Мой детский дом находится в 100 километрах от Москвы. Ко мне приезжают некоторые товарищи и говорят:

– Ах, так у вас полы моют девочки по 17 лет.

Девочки с большими претензиями на другие правила нашего общежития. В колхозах 14—15 летние девочки и мальчики зарабатывают по 14—15 трудодней. А у нас 16-летние девочки носят челки и банты, а мы воспитатели, должны подметать? И меня бьют ежедневно. Я отчитывался на районом партийном комитете и мне сказали:

– Товарищ, это дело надо прекратить.

Я сказал:

– Вы повторяете Шадринского бюрократа – закрыть Америку!

Я пытался применить в детском доме под Москвой методы Антона Семеновича, создать, прежде всего, ему памятник – нормальный морально устойчивый детский коллектив, способный выпускать из себя в жизнь таких людей, как я. А мне говорит:

– Так, вы макаренковщину насаждаете, вы командирскую систему заводите, порочную систему заводите, ни за что в жизни.

Нам говорят, что «вы не должны повышать голоса на ребенка». Я повышал и часто повышал голос и исправил этим многих. Нам обязательно нужно и повышать голос, чтобы не было никаких недоразумений. Могу на примере показать.

Мне сказали, что никаких ревизий не будет, принимайте 550 детей и спасайте разложившийся коллектив. На 32-ом году советской власти я застал в Подмосковье детский дом, в котором дети лезут в землю. Нарыли вокруг катакомбы, сидят там хрюкают и ни на что не реагируют. Волосы длинные, сидят на крышах, бьют воспитателей и бьют девочек. Когда я согласился взять этот дом, то думали, что я сумасшедший человек. Когда меня спросили, чем мне помочь, я сказал:

– Будьте любезны, месяц не приезжайте и не мешайте работать.

Потом приехали. Что такое? Чисто, мальчики в трусиках, девочки без челок, все говорят «здравствуйте», «извините, пожалуйста». Я этого достиг благодаря применению методов и форм страстной души А. С. Макаренко. Я применил и труд, и игры и вместе с ними превратился в мальчика, как когда-то Антон Семёнович и здорово поругали его за то, что дети сами сажают картошку.

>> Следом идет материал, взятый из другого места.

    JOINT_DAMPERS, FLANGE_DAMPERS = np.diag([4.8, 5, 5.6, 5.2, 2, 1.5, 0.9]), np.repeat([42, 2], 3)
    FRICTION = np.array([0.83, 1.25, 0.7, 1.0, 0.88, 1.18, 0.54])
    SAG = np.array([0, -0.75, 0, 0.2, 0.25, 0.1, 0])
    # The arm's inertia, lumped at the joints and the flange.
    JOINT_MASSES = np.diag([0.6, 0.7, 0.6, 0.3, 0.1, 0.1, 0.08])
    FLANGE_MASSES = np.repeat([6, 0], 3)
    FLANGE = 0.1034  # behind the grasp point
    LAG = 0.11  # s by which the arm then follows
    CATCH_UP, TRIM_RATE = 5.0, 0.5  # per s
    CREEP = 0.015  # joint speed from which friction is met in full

Мне разрешают под Москвой создать учреждение по типу и подобию Антона Семёновича. Если я буду вредить, гоните меня, если я создам, а я уже создал, нужно это обнародовать, чтобы оно было достоянием всей нашей когорты педагогов.

Что можно создать сюсюканием? У меня был воспитанник – Шумаков, у него один глаз остался, другой он проиграл. Он одну молодую учительницу, прибывшую на практику, загнал ко мне в кабинет. Если бы я начал с ним так говорить:

– Коля разве так можно?

Шумаков и ко мне бы применил палку. Я поступил так, как должен был поступить всякий педагог, искренне переживающий всякое событие. Тут я выскочил и ударил кулаком:

– Кто ты?

Он первый раз стал делать ужимки. Жаль, что я не могу продемонстрировать Шумакова. Это экземпляр классического человека, причем он сейчас директор садоводческой фермы.

Может быть я все-таки, благодаря своей воли, своими личными качествами и убедил бы воспитанника не делать плохо. Благодаря этому человек развил бы у себя достоинства не нервничать, не повышать голоса, бесстрастность и выпускаем его на завод. На заводе диверсант ломает станок и продукт моего сюсюкания работает на следующем станке. Ему доступны высокие чувства патриотизма. Он должен сказать вредителю:

– Уважаемый диверсант, я вас прошу, не ломайте, не портите, не уничтожайте.

Пока он бы его уговаривал, тот бы не только вывел из строя станок, но и постарался бы вывести из строя сюсюкающего. Мы должны выпускать такую продукцию живого человека, который, если бы это увидел, должен был немедленно взять его за шиворот и потащить в НКВД. Такого качества должен быть человек. Система сюсюкания дает плохую продукцию человека.